I also finished the draft of "Shylock's Pound," and now I have a dilemma. I know that it's a decent story now, and one I wouldn't be ashamed of having in print. I know that the anthology for which I wrote it has a deadline such that I need to send it out before I go if I'm going to send it out at all. And I know that I can make it a much better story with a huge revision that would make it at least 1500 words longer -- and that I'd do so if this antho rejected it as is and I was to send it elsewhere. So the question is whether I spend time on it now, when I'm rather busy, or whether I decide to send it out as is and make it much better later. One of the problems is that the revision is a complete overhaul of the beginning of the story, so it's not like I can send it out partly revised. It's all or nothing.

I'm leaning towards doing the revision now, but if I get good momentum on the Not The Moose Book or "Loki's Fishnets," I'm going to go with it and work on those instead. I guess the decision is that I'll work on the revision, but only as long as it's not to the exclusion of good work on other projects that are ultimately more important to me.

So it looks like some magazines are trying to get a reputation for rejecting people on their birthdays. First me and now Tim. One might think they enjoyed it.

It's Lucia Day! What does that mean? It means that I'm glad I'm not at Gustavus any more! In a normal Swedish or ScanAm setting, the children wake the family singing and bring breakfast to them -- saffron buns if you're going for authenticity without regard to cost. (I have a powerful craving for saffron buns. Heathah's mom makes really good ones.) But at Gustavus, it's a holiday celebrated by six clones singing Christmas carols through the dorms at 5:00 a.m. Guess which method I prefer? Although the clone Christmas carols...well, they sound like a Connie Willis plot device, is what. I have the Lucia song they sometimes sing around the edges of my brain, but I never knew the Swedish words very well, and I never learned an English version. So mostly I'm humming.

It's also Scott's birthday! (Not Michelle's Scott. The other one. "The Real" Scott.) I don't know if his present arrived in time; I hope it did. I specifically shipped it so that he wouldn't have to deal with happybirthdaymerryChristmas when I see him in Omaha. Separate holidays. He's 25, folks. 25. That's old.

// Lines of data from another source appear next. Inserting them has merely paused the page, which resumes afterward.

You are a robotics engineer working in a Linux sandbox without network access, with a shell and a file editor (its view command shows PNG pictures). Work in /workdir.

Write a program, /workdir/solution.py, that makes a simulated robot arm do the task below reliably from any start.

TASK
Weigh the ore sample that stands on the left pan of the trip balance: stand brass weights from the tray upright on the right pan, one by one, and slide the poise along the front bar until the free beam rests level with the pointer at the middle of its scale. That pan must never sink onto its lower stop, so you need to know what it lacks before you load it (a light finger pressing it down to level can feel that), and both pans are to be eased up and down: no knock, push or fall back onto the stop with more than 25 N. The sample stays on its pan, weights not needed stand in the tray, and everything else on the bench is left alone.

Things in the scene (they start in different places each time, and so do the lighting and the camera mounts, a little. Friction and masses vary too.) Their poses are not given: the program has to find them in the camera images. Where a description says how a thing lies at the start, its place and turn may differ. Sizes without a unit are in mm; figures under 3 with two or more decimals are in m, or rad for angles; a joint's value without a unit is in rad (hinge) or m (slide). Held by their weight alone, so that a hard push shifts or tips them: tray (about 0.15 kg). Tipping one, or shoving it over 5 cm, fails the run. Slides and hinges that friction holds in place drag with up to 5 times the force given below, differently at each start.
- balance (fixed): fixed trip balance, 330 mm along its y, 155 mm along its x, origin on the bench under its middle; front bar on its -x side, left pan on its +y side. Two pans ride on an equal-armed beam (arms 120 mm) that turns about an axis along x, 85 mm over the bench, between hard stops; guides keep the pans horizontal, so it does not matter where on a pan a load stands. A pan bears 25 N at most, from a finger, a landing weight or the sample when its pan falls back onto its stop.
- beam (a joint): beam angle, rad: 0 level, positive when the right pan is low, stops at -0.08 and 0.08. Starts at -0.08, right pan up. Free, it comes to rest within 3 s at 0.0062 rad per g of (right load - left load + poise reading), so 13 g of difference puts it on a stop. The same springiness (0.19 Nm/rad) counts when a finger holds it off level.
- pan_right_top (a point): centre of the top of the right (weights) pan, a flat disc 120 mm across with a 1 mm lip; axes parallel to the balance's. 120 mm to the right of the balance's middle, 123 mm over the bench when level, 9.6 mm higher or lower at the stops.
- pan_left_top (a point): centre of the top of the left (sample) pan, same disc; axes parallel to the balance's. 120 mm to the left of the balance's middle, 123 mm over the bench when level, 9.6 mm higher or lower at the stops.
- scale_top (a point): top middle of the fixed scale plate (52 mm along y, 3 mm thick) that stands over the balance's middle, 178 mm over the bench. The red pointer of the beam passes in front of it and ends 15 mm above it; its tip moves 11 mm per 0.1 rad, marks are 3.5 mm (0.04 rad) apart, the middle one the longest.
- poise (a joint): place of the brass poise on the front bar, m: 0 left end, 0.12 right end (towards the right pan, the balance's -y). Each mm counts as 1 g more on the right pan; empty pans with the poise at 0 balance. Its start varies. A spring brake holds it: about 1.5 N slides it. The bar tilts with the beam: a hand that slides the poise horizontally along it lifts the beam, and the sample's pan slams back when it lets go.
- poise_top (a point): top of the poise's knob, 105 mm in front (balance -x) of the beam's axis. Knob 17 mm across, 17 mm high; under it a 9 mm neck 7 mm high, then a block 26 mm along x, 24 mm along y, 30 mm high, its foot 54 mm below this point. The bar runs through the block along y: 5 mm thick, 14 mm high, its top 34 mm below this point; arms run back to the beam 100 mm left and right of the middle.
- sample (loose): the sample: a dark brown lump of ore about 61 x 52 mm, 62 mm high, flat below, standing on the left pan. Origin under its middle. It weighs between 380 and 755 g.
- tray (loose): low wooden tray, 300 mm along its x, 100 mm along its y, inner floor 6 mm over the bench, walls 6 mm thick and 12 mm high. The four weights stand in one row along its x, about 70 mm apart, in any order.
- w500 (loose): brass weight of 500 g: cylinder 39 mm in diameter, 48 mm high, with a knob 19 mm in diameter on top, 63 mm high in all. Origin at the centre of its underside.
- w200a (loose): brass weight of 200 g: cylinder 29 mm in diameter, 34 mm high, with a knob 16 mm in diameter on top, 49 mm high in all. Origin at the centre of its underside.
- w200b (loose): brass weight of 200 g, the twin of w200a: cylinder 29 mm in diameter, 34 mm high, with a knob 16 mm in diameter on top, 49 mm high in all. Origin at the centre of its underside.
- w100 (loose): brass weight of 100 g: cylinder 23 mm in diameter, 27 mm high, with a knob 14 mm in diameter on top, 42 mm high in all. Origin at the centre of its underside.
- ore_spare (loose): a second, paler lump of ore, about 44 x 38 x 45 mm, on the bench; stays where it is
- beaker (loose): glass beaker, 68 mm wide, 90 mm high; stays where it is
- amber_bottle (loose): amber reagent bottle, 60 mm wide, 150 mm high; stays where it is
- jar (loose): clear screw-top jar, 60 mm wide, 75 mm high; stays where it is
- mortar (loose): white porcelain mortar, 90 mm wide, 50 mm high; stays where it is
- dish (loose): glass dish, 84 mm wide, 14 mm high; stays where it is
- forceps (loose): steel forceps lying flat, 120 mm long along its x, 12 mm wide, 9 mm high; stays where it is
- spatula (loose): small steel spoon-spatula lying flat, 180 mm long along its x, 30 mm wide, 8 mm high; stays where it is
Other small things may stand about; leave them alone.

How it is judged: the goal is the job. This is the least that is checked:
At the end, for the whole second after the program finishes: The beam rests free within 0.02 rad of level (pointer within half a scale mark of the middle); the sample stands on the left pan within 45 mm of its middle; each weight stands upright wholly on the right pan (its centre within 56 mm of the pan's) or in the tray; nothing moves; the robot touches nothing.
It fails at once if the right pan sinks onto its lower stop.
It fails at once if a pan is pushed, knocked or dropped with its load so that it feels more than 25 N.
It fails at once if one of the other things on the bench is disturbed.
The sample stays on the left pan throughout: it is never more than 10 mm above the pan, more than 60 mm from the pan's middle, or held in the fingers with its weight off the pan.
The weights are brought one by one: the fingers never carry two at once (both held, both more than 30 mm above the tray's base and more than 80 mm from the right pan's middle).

And do you know what it means that Scott is 25? (That he was born in 1976, yes, yes, and can now rent most cars with impunity.) It means that this is the 11th of his birthdays for which we've been friends. Next year will be my halfway point, and then after that, I'll have been friends with Scott for more of my life than not. I don't have a lot of friends like that, and Scott and I didn't really take breaks in the middle. The others -- Jimmer and Mindy and Hilary -- I didn't talk to for years in the middle. But even right after Scott and I broke up, my sophomore year of college, we were still friends. I don't think we know how not to be.

Robert was talking awhile ago about how only children miss out on having people who have pretty much always known them, unless they have close cousins (like the Wileys for me). I think that's true, but I plan to live long enough that the first twelve years, the ones where I didn't know Scott, become statistically negligible. I think that's a good plan, don't you? I think I can get Scott on board for that one. Even though he's got sibs.

He's the only person in the world who can invariably make me laugh with the same one word ("happy"). The only one for whom "It's like spaghetti sauce" is an instantly recognized conversational simile. The only one, in short, who is Scott. It's a good thing I'm going to see him in Omaha. Because a year is just too damn long to go.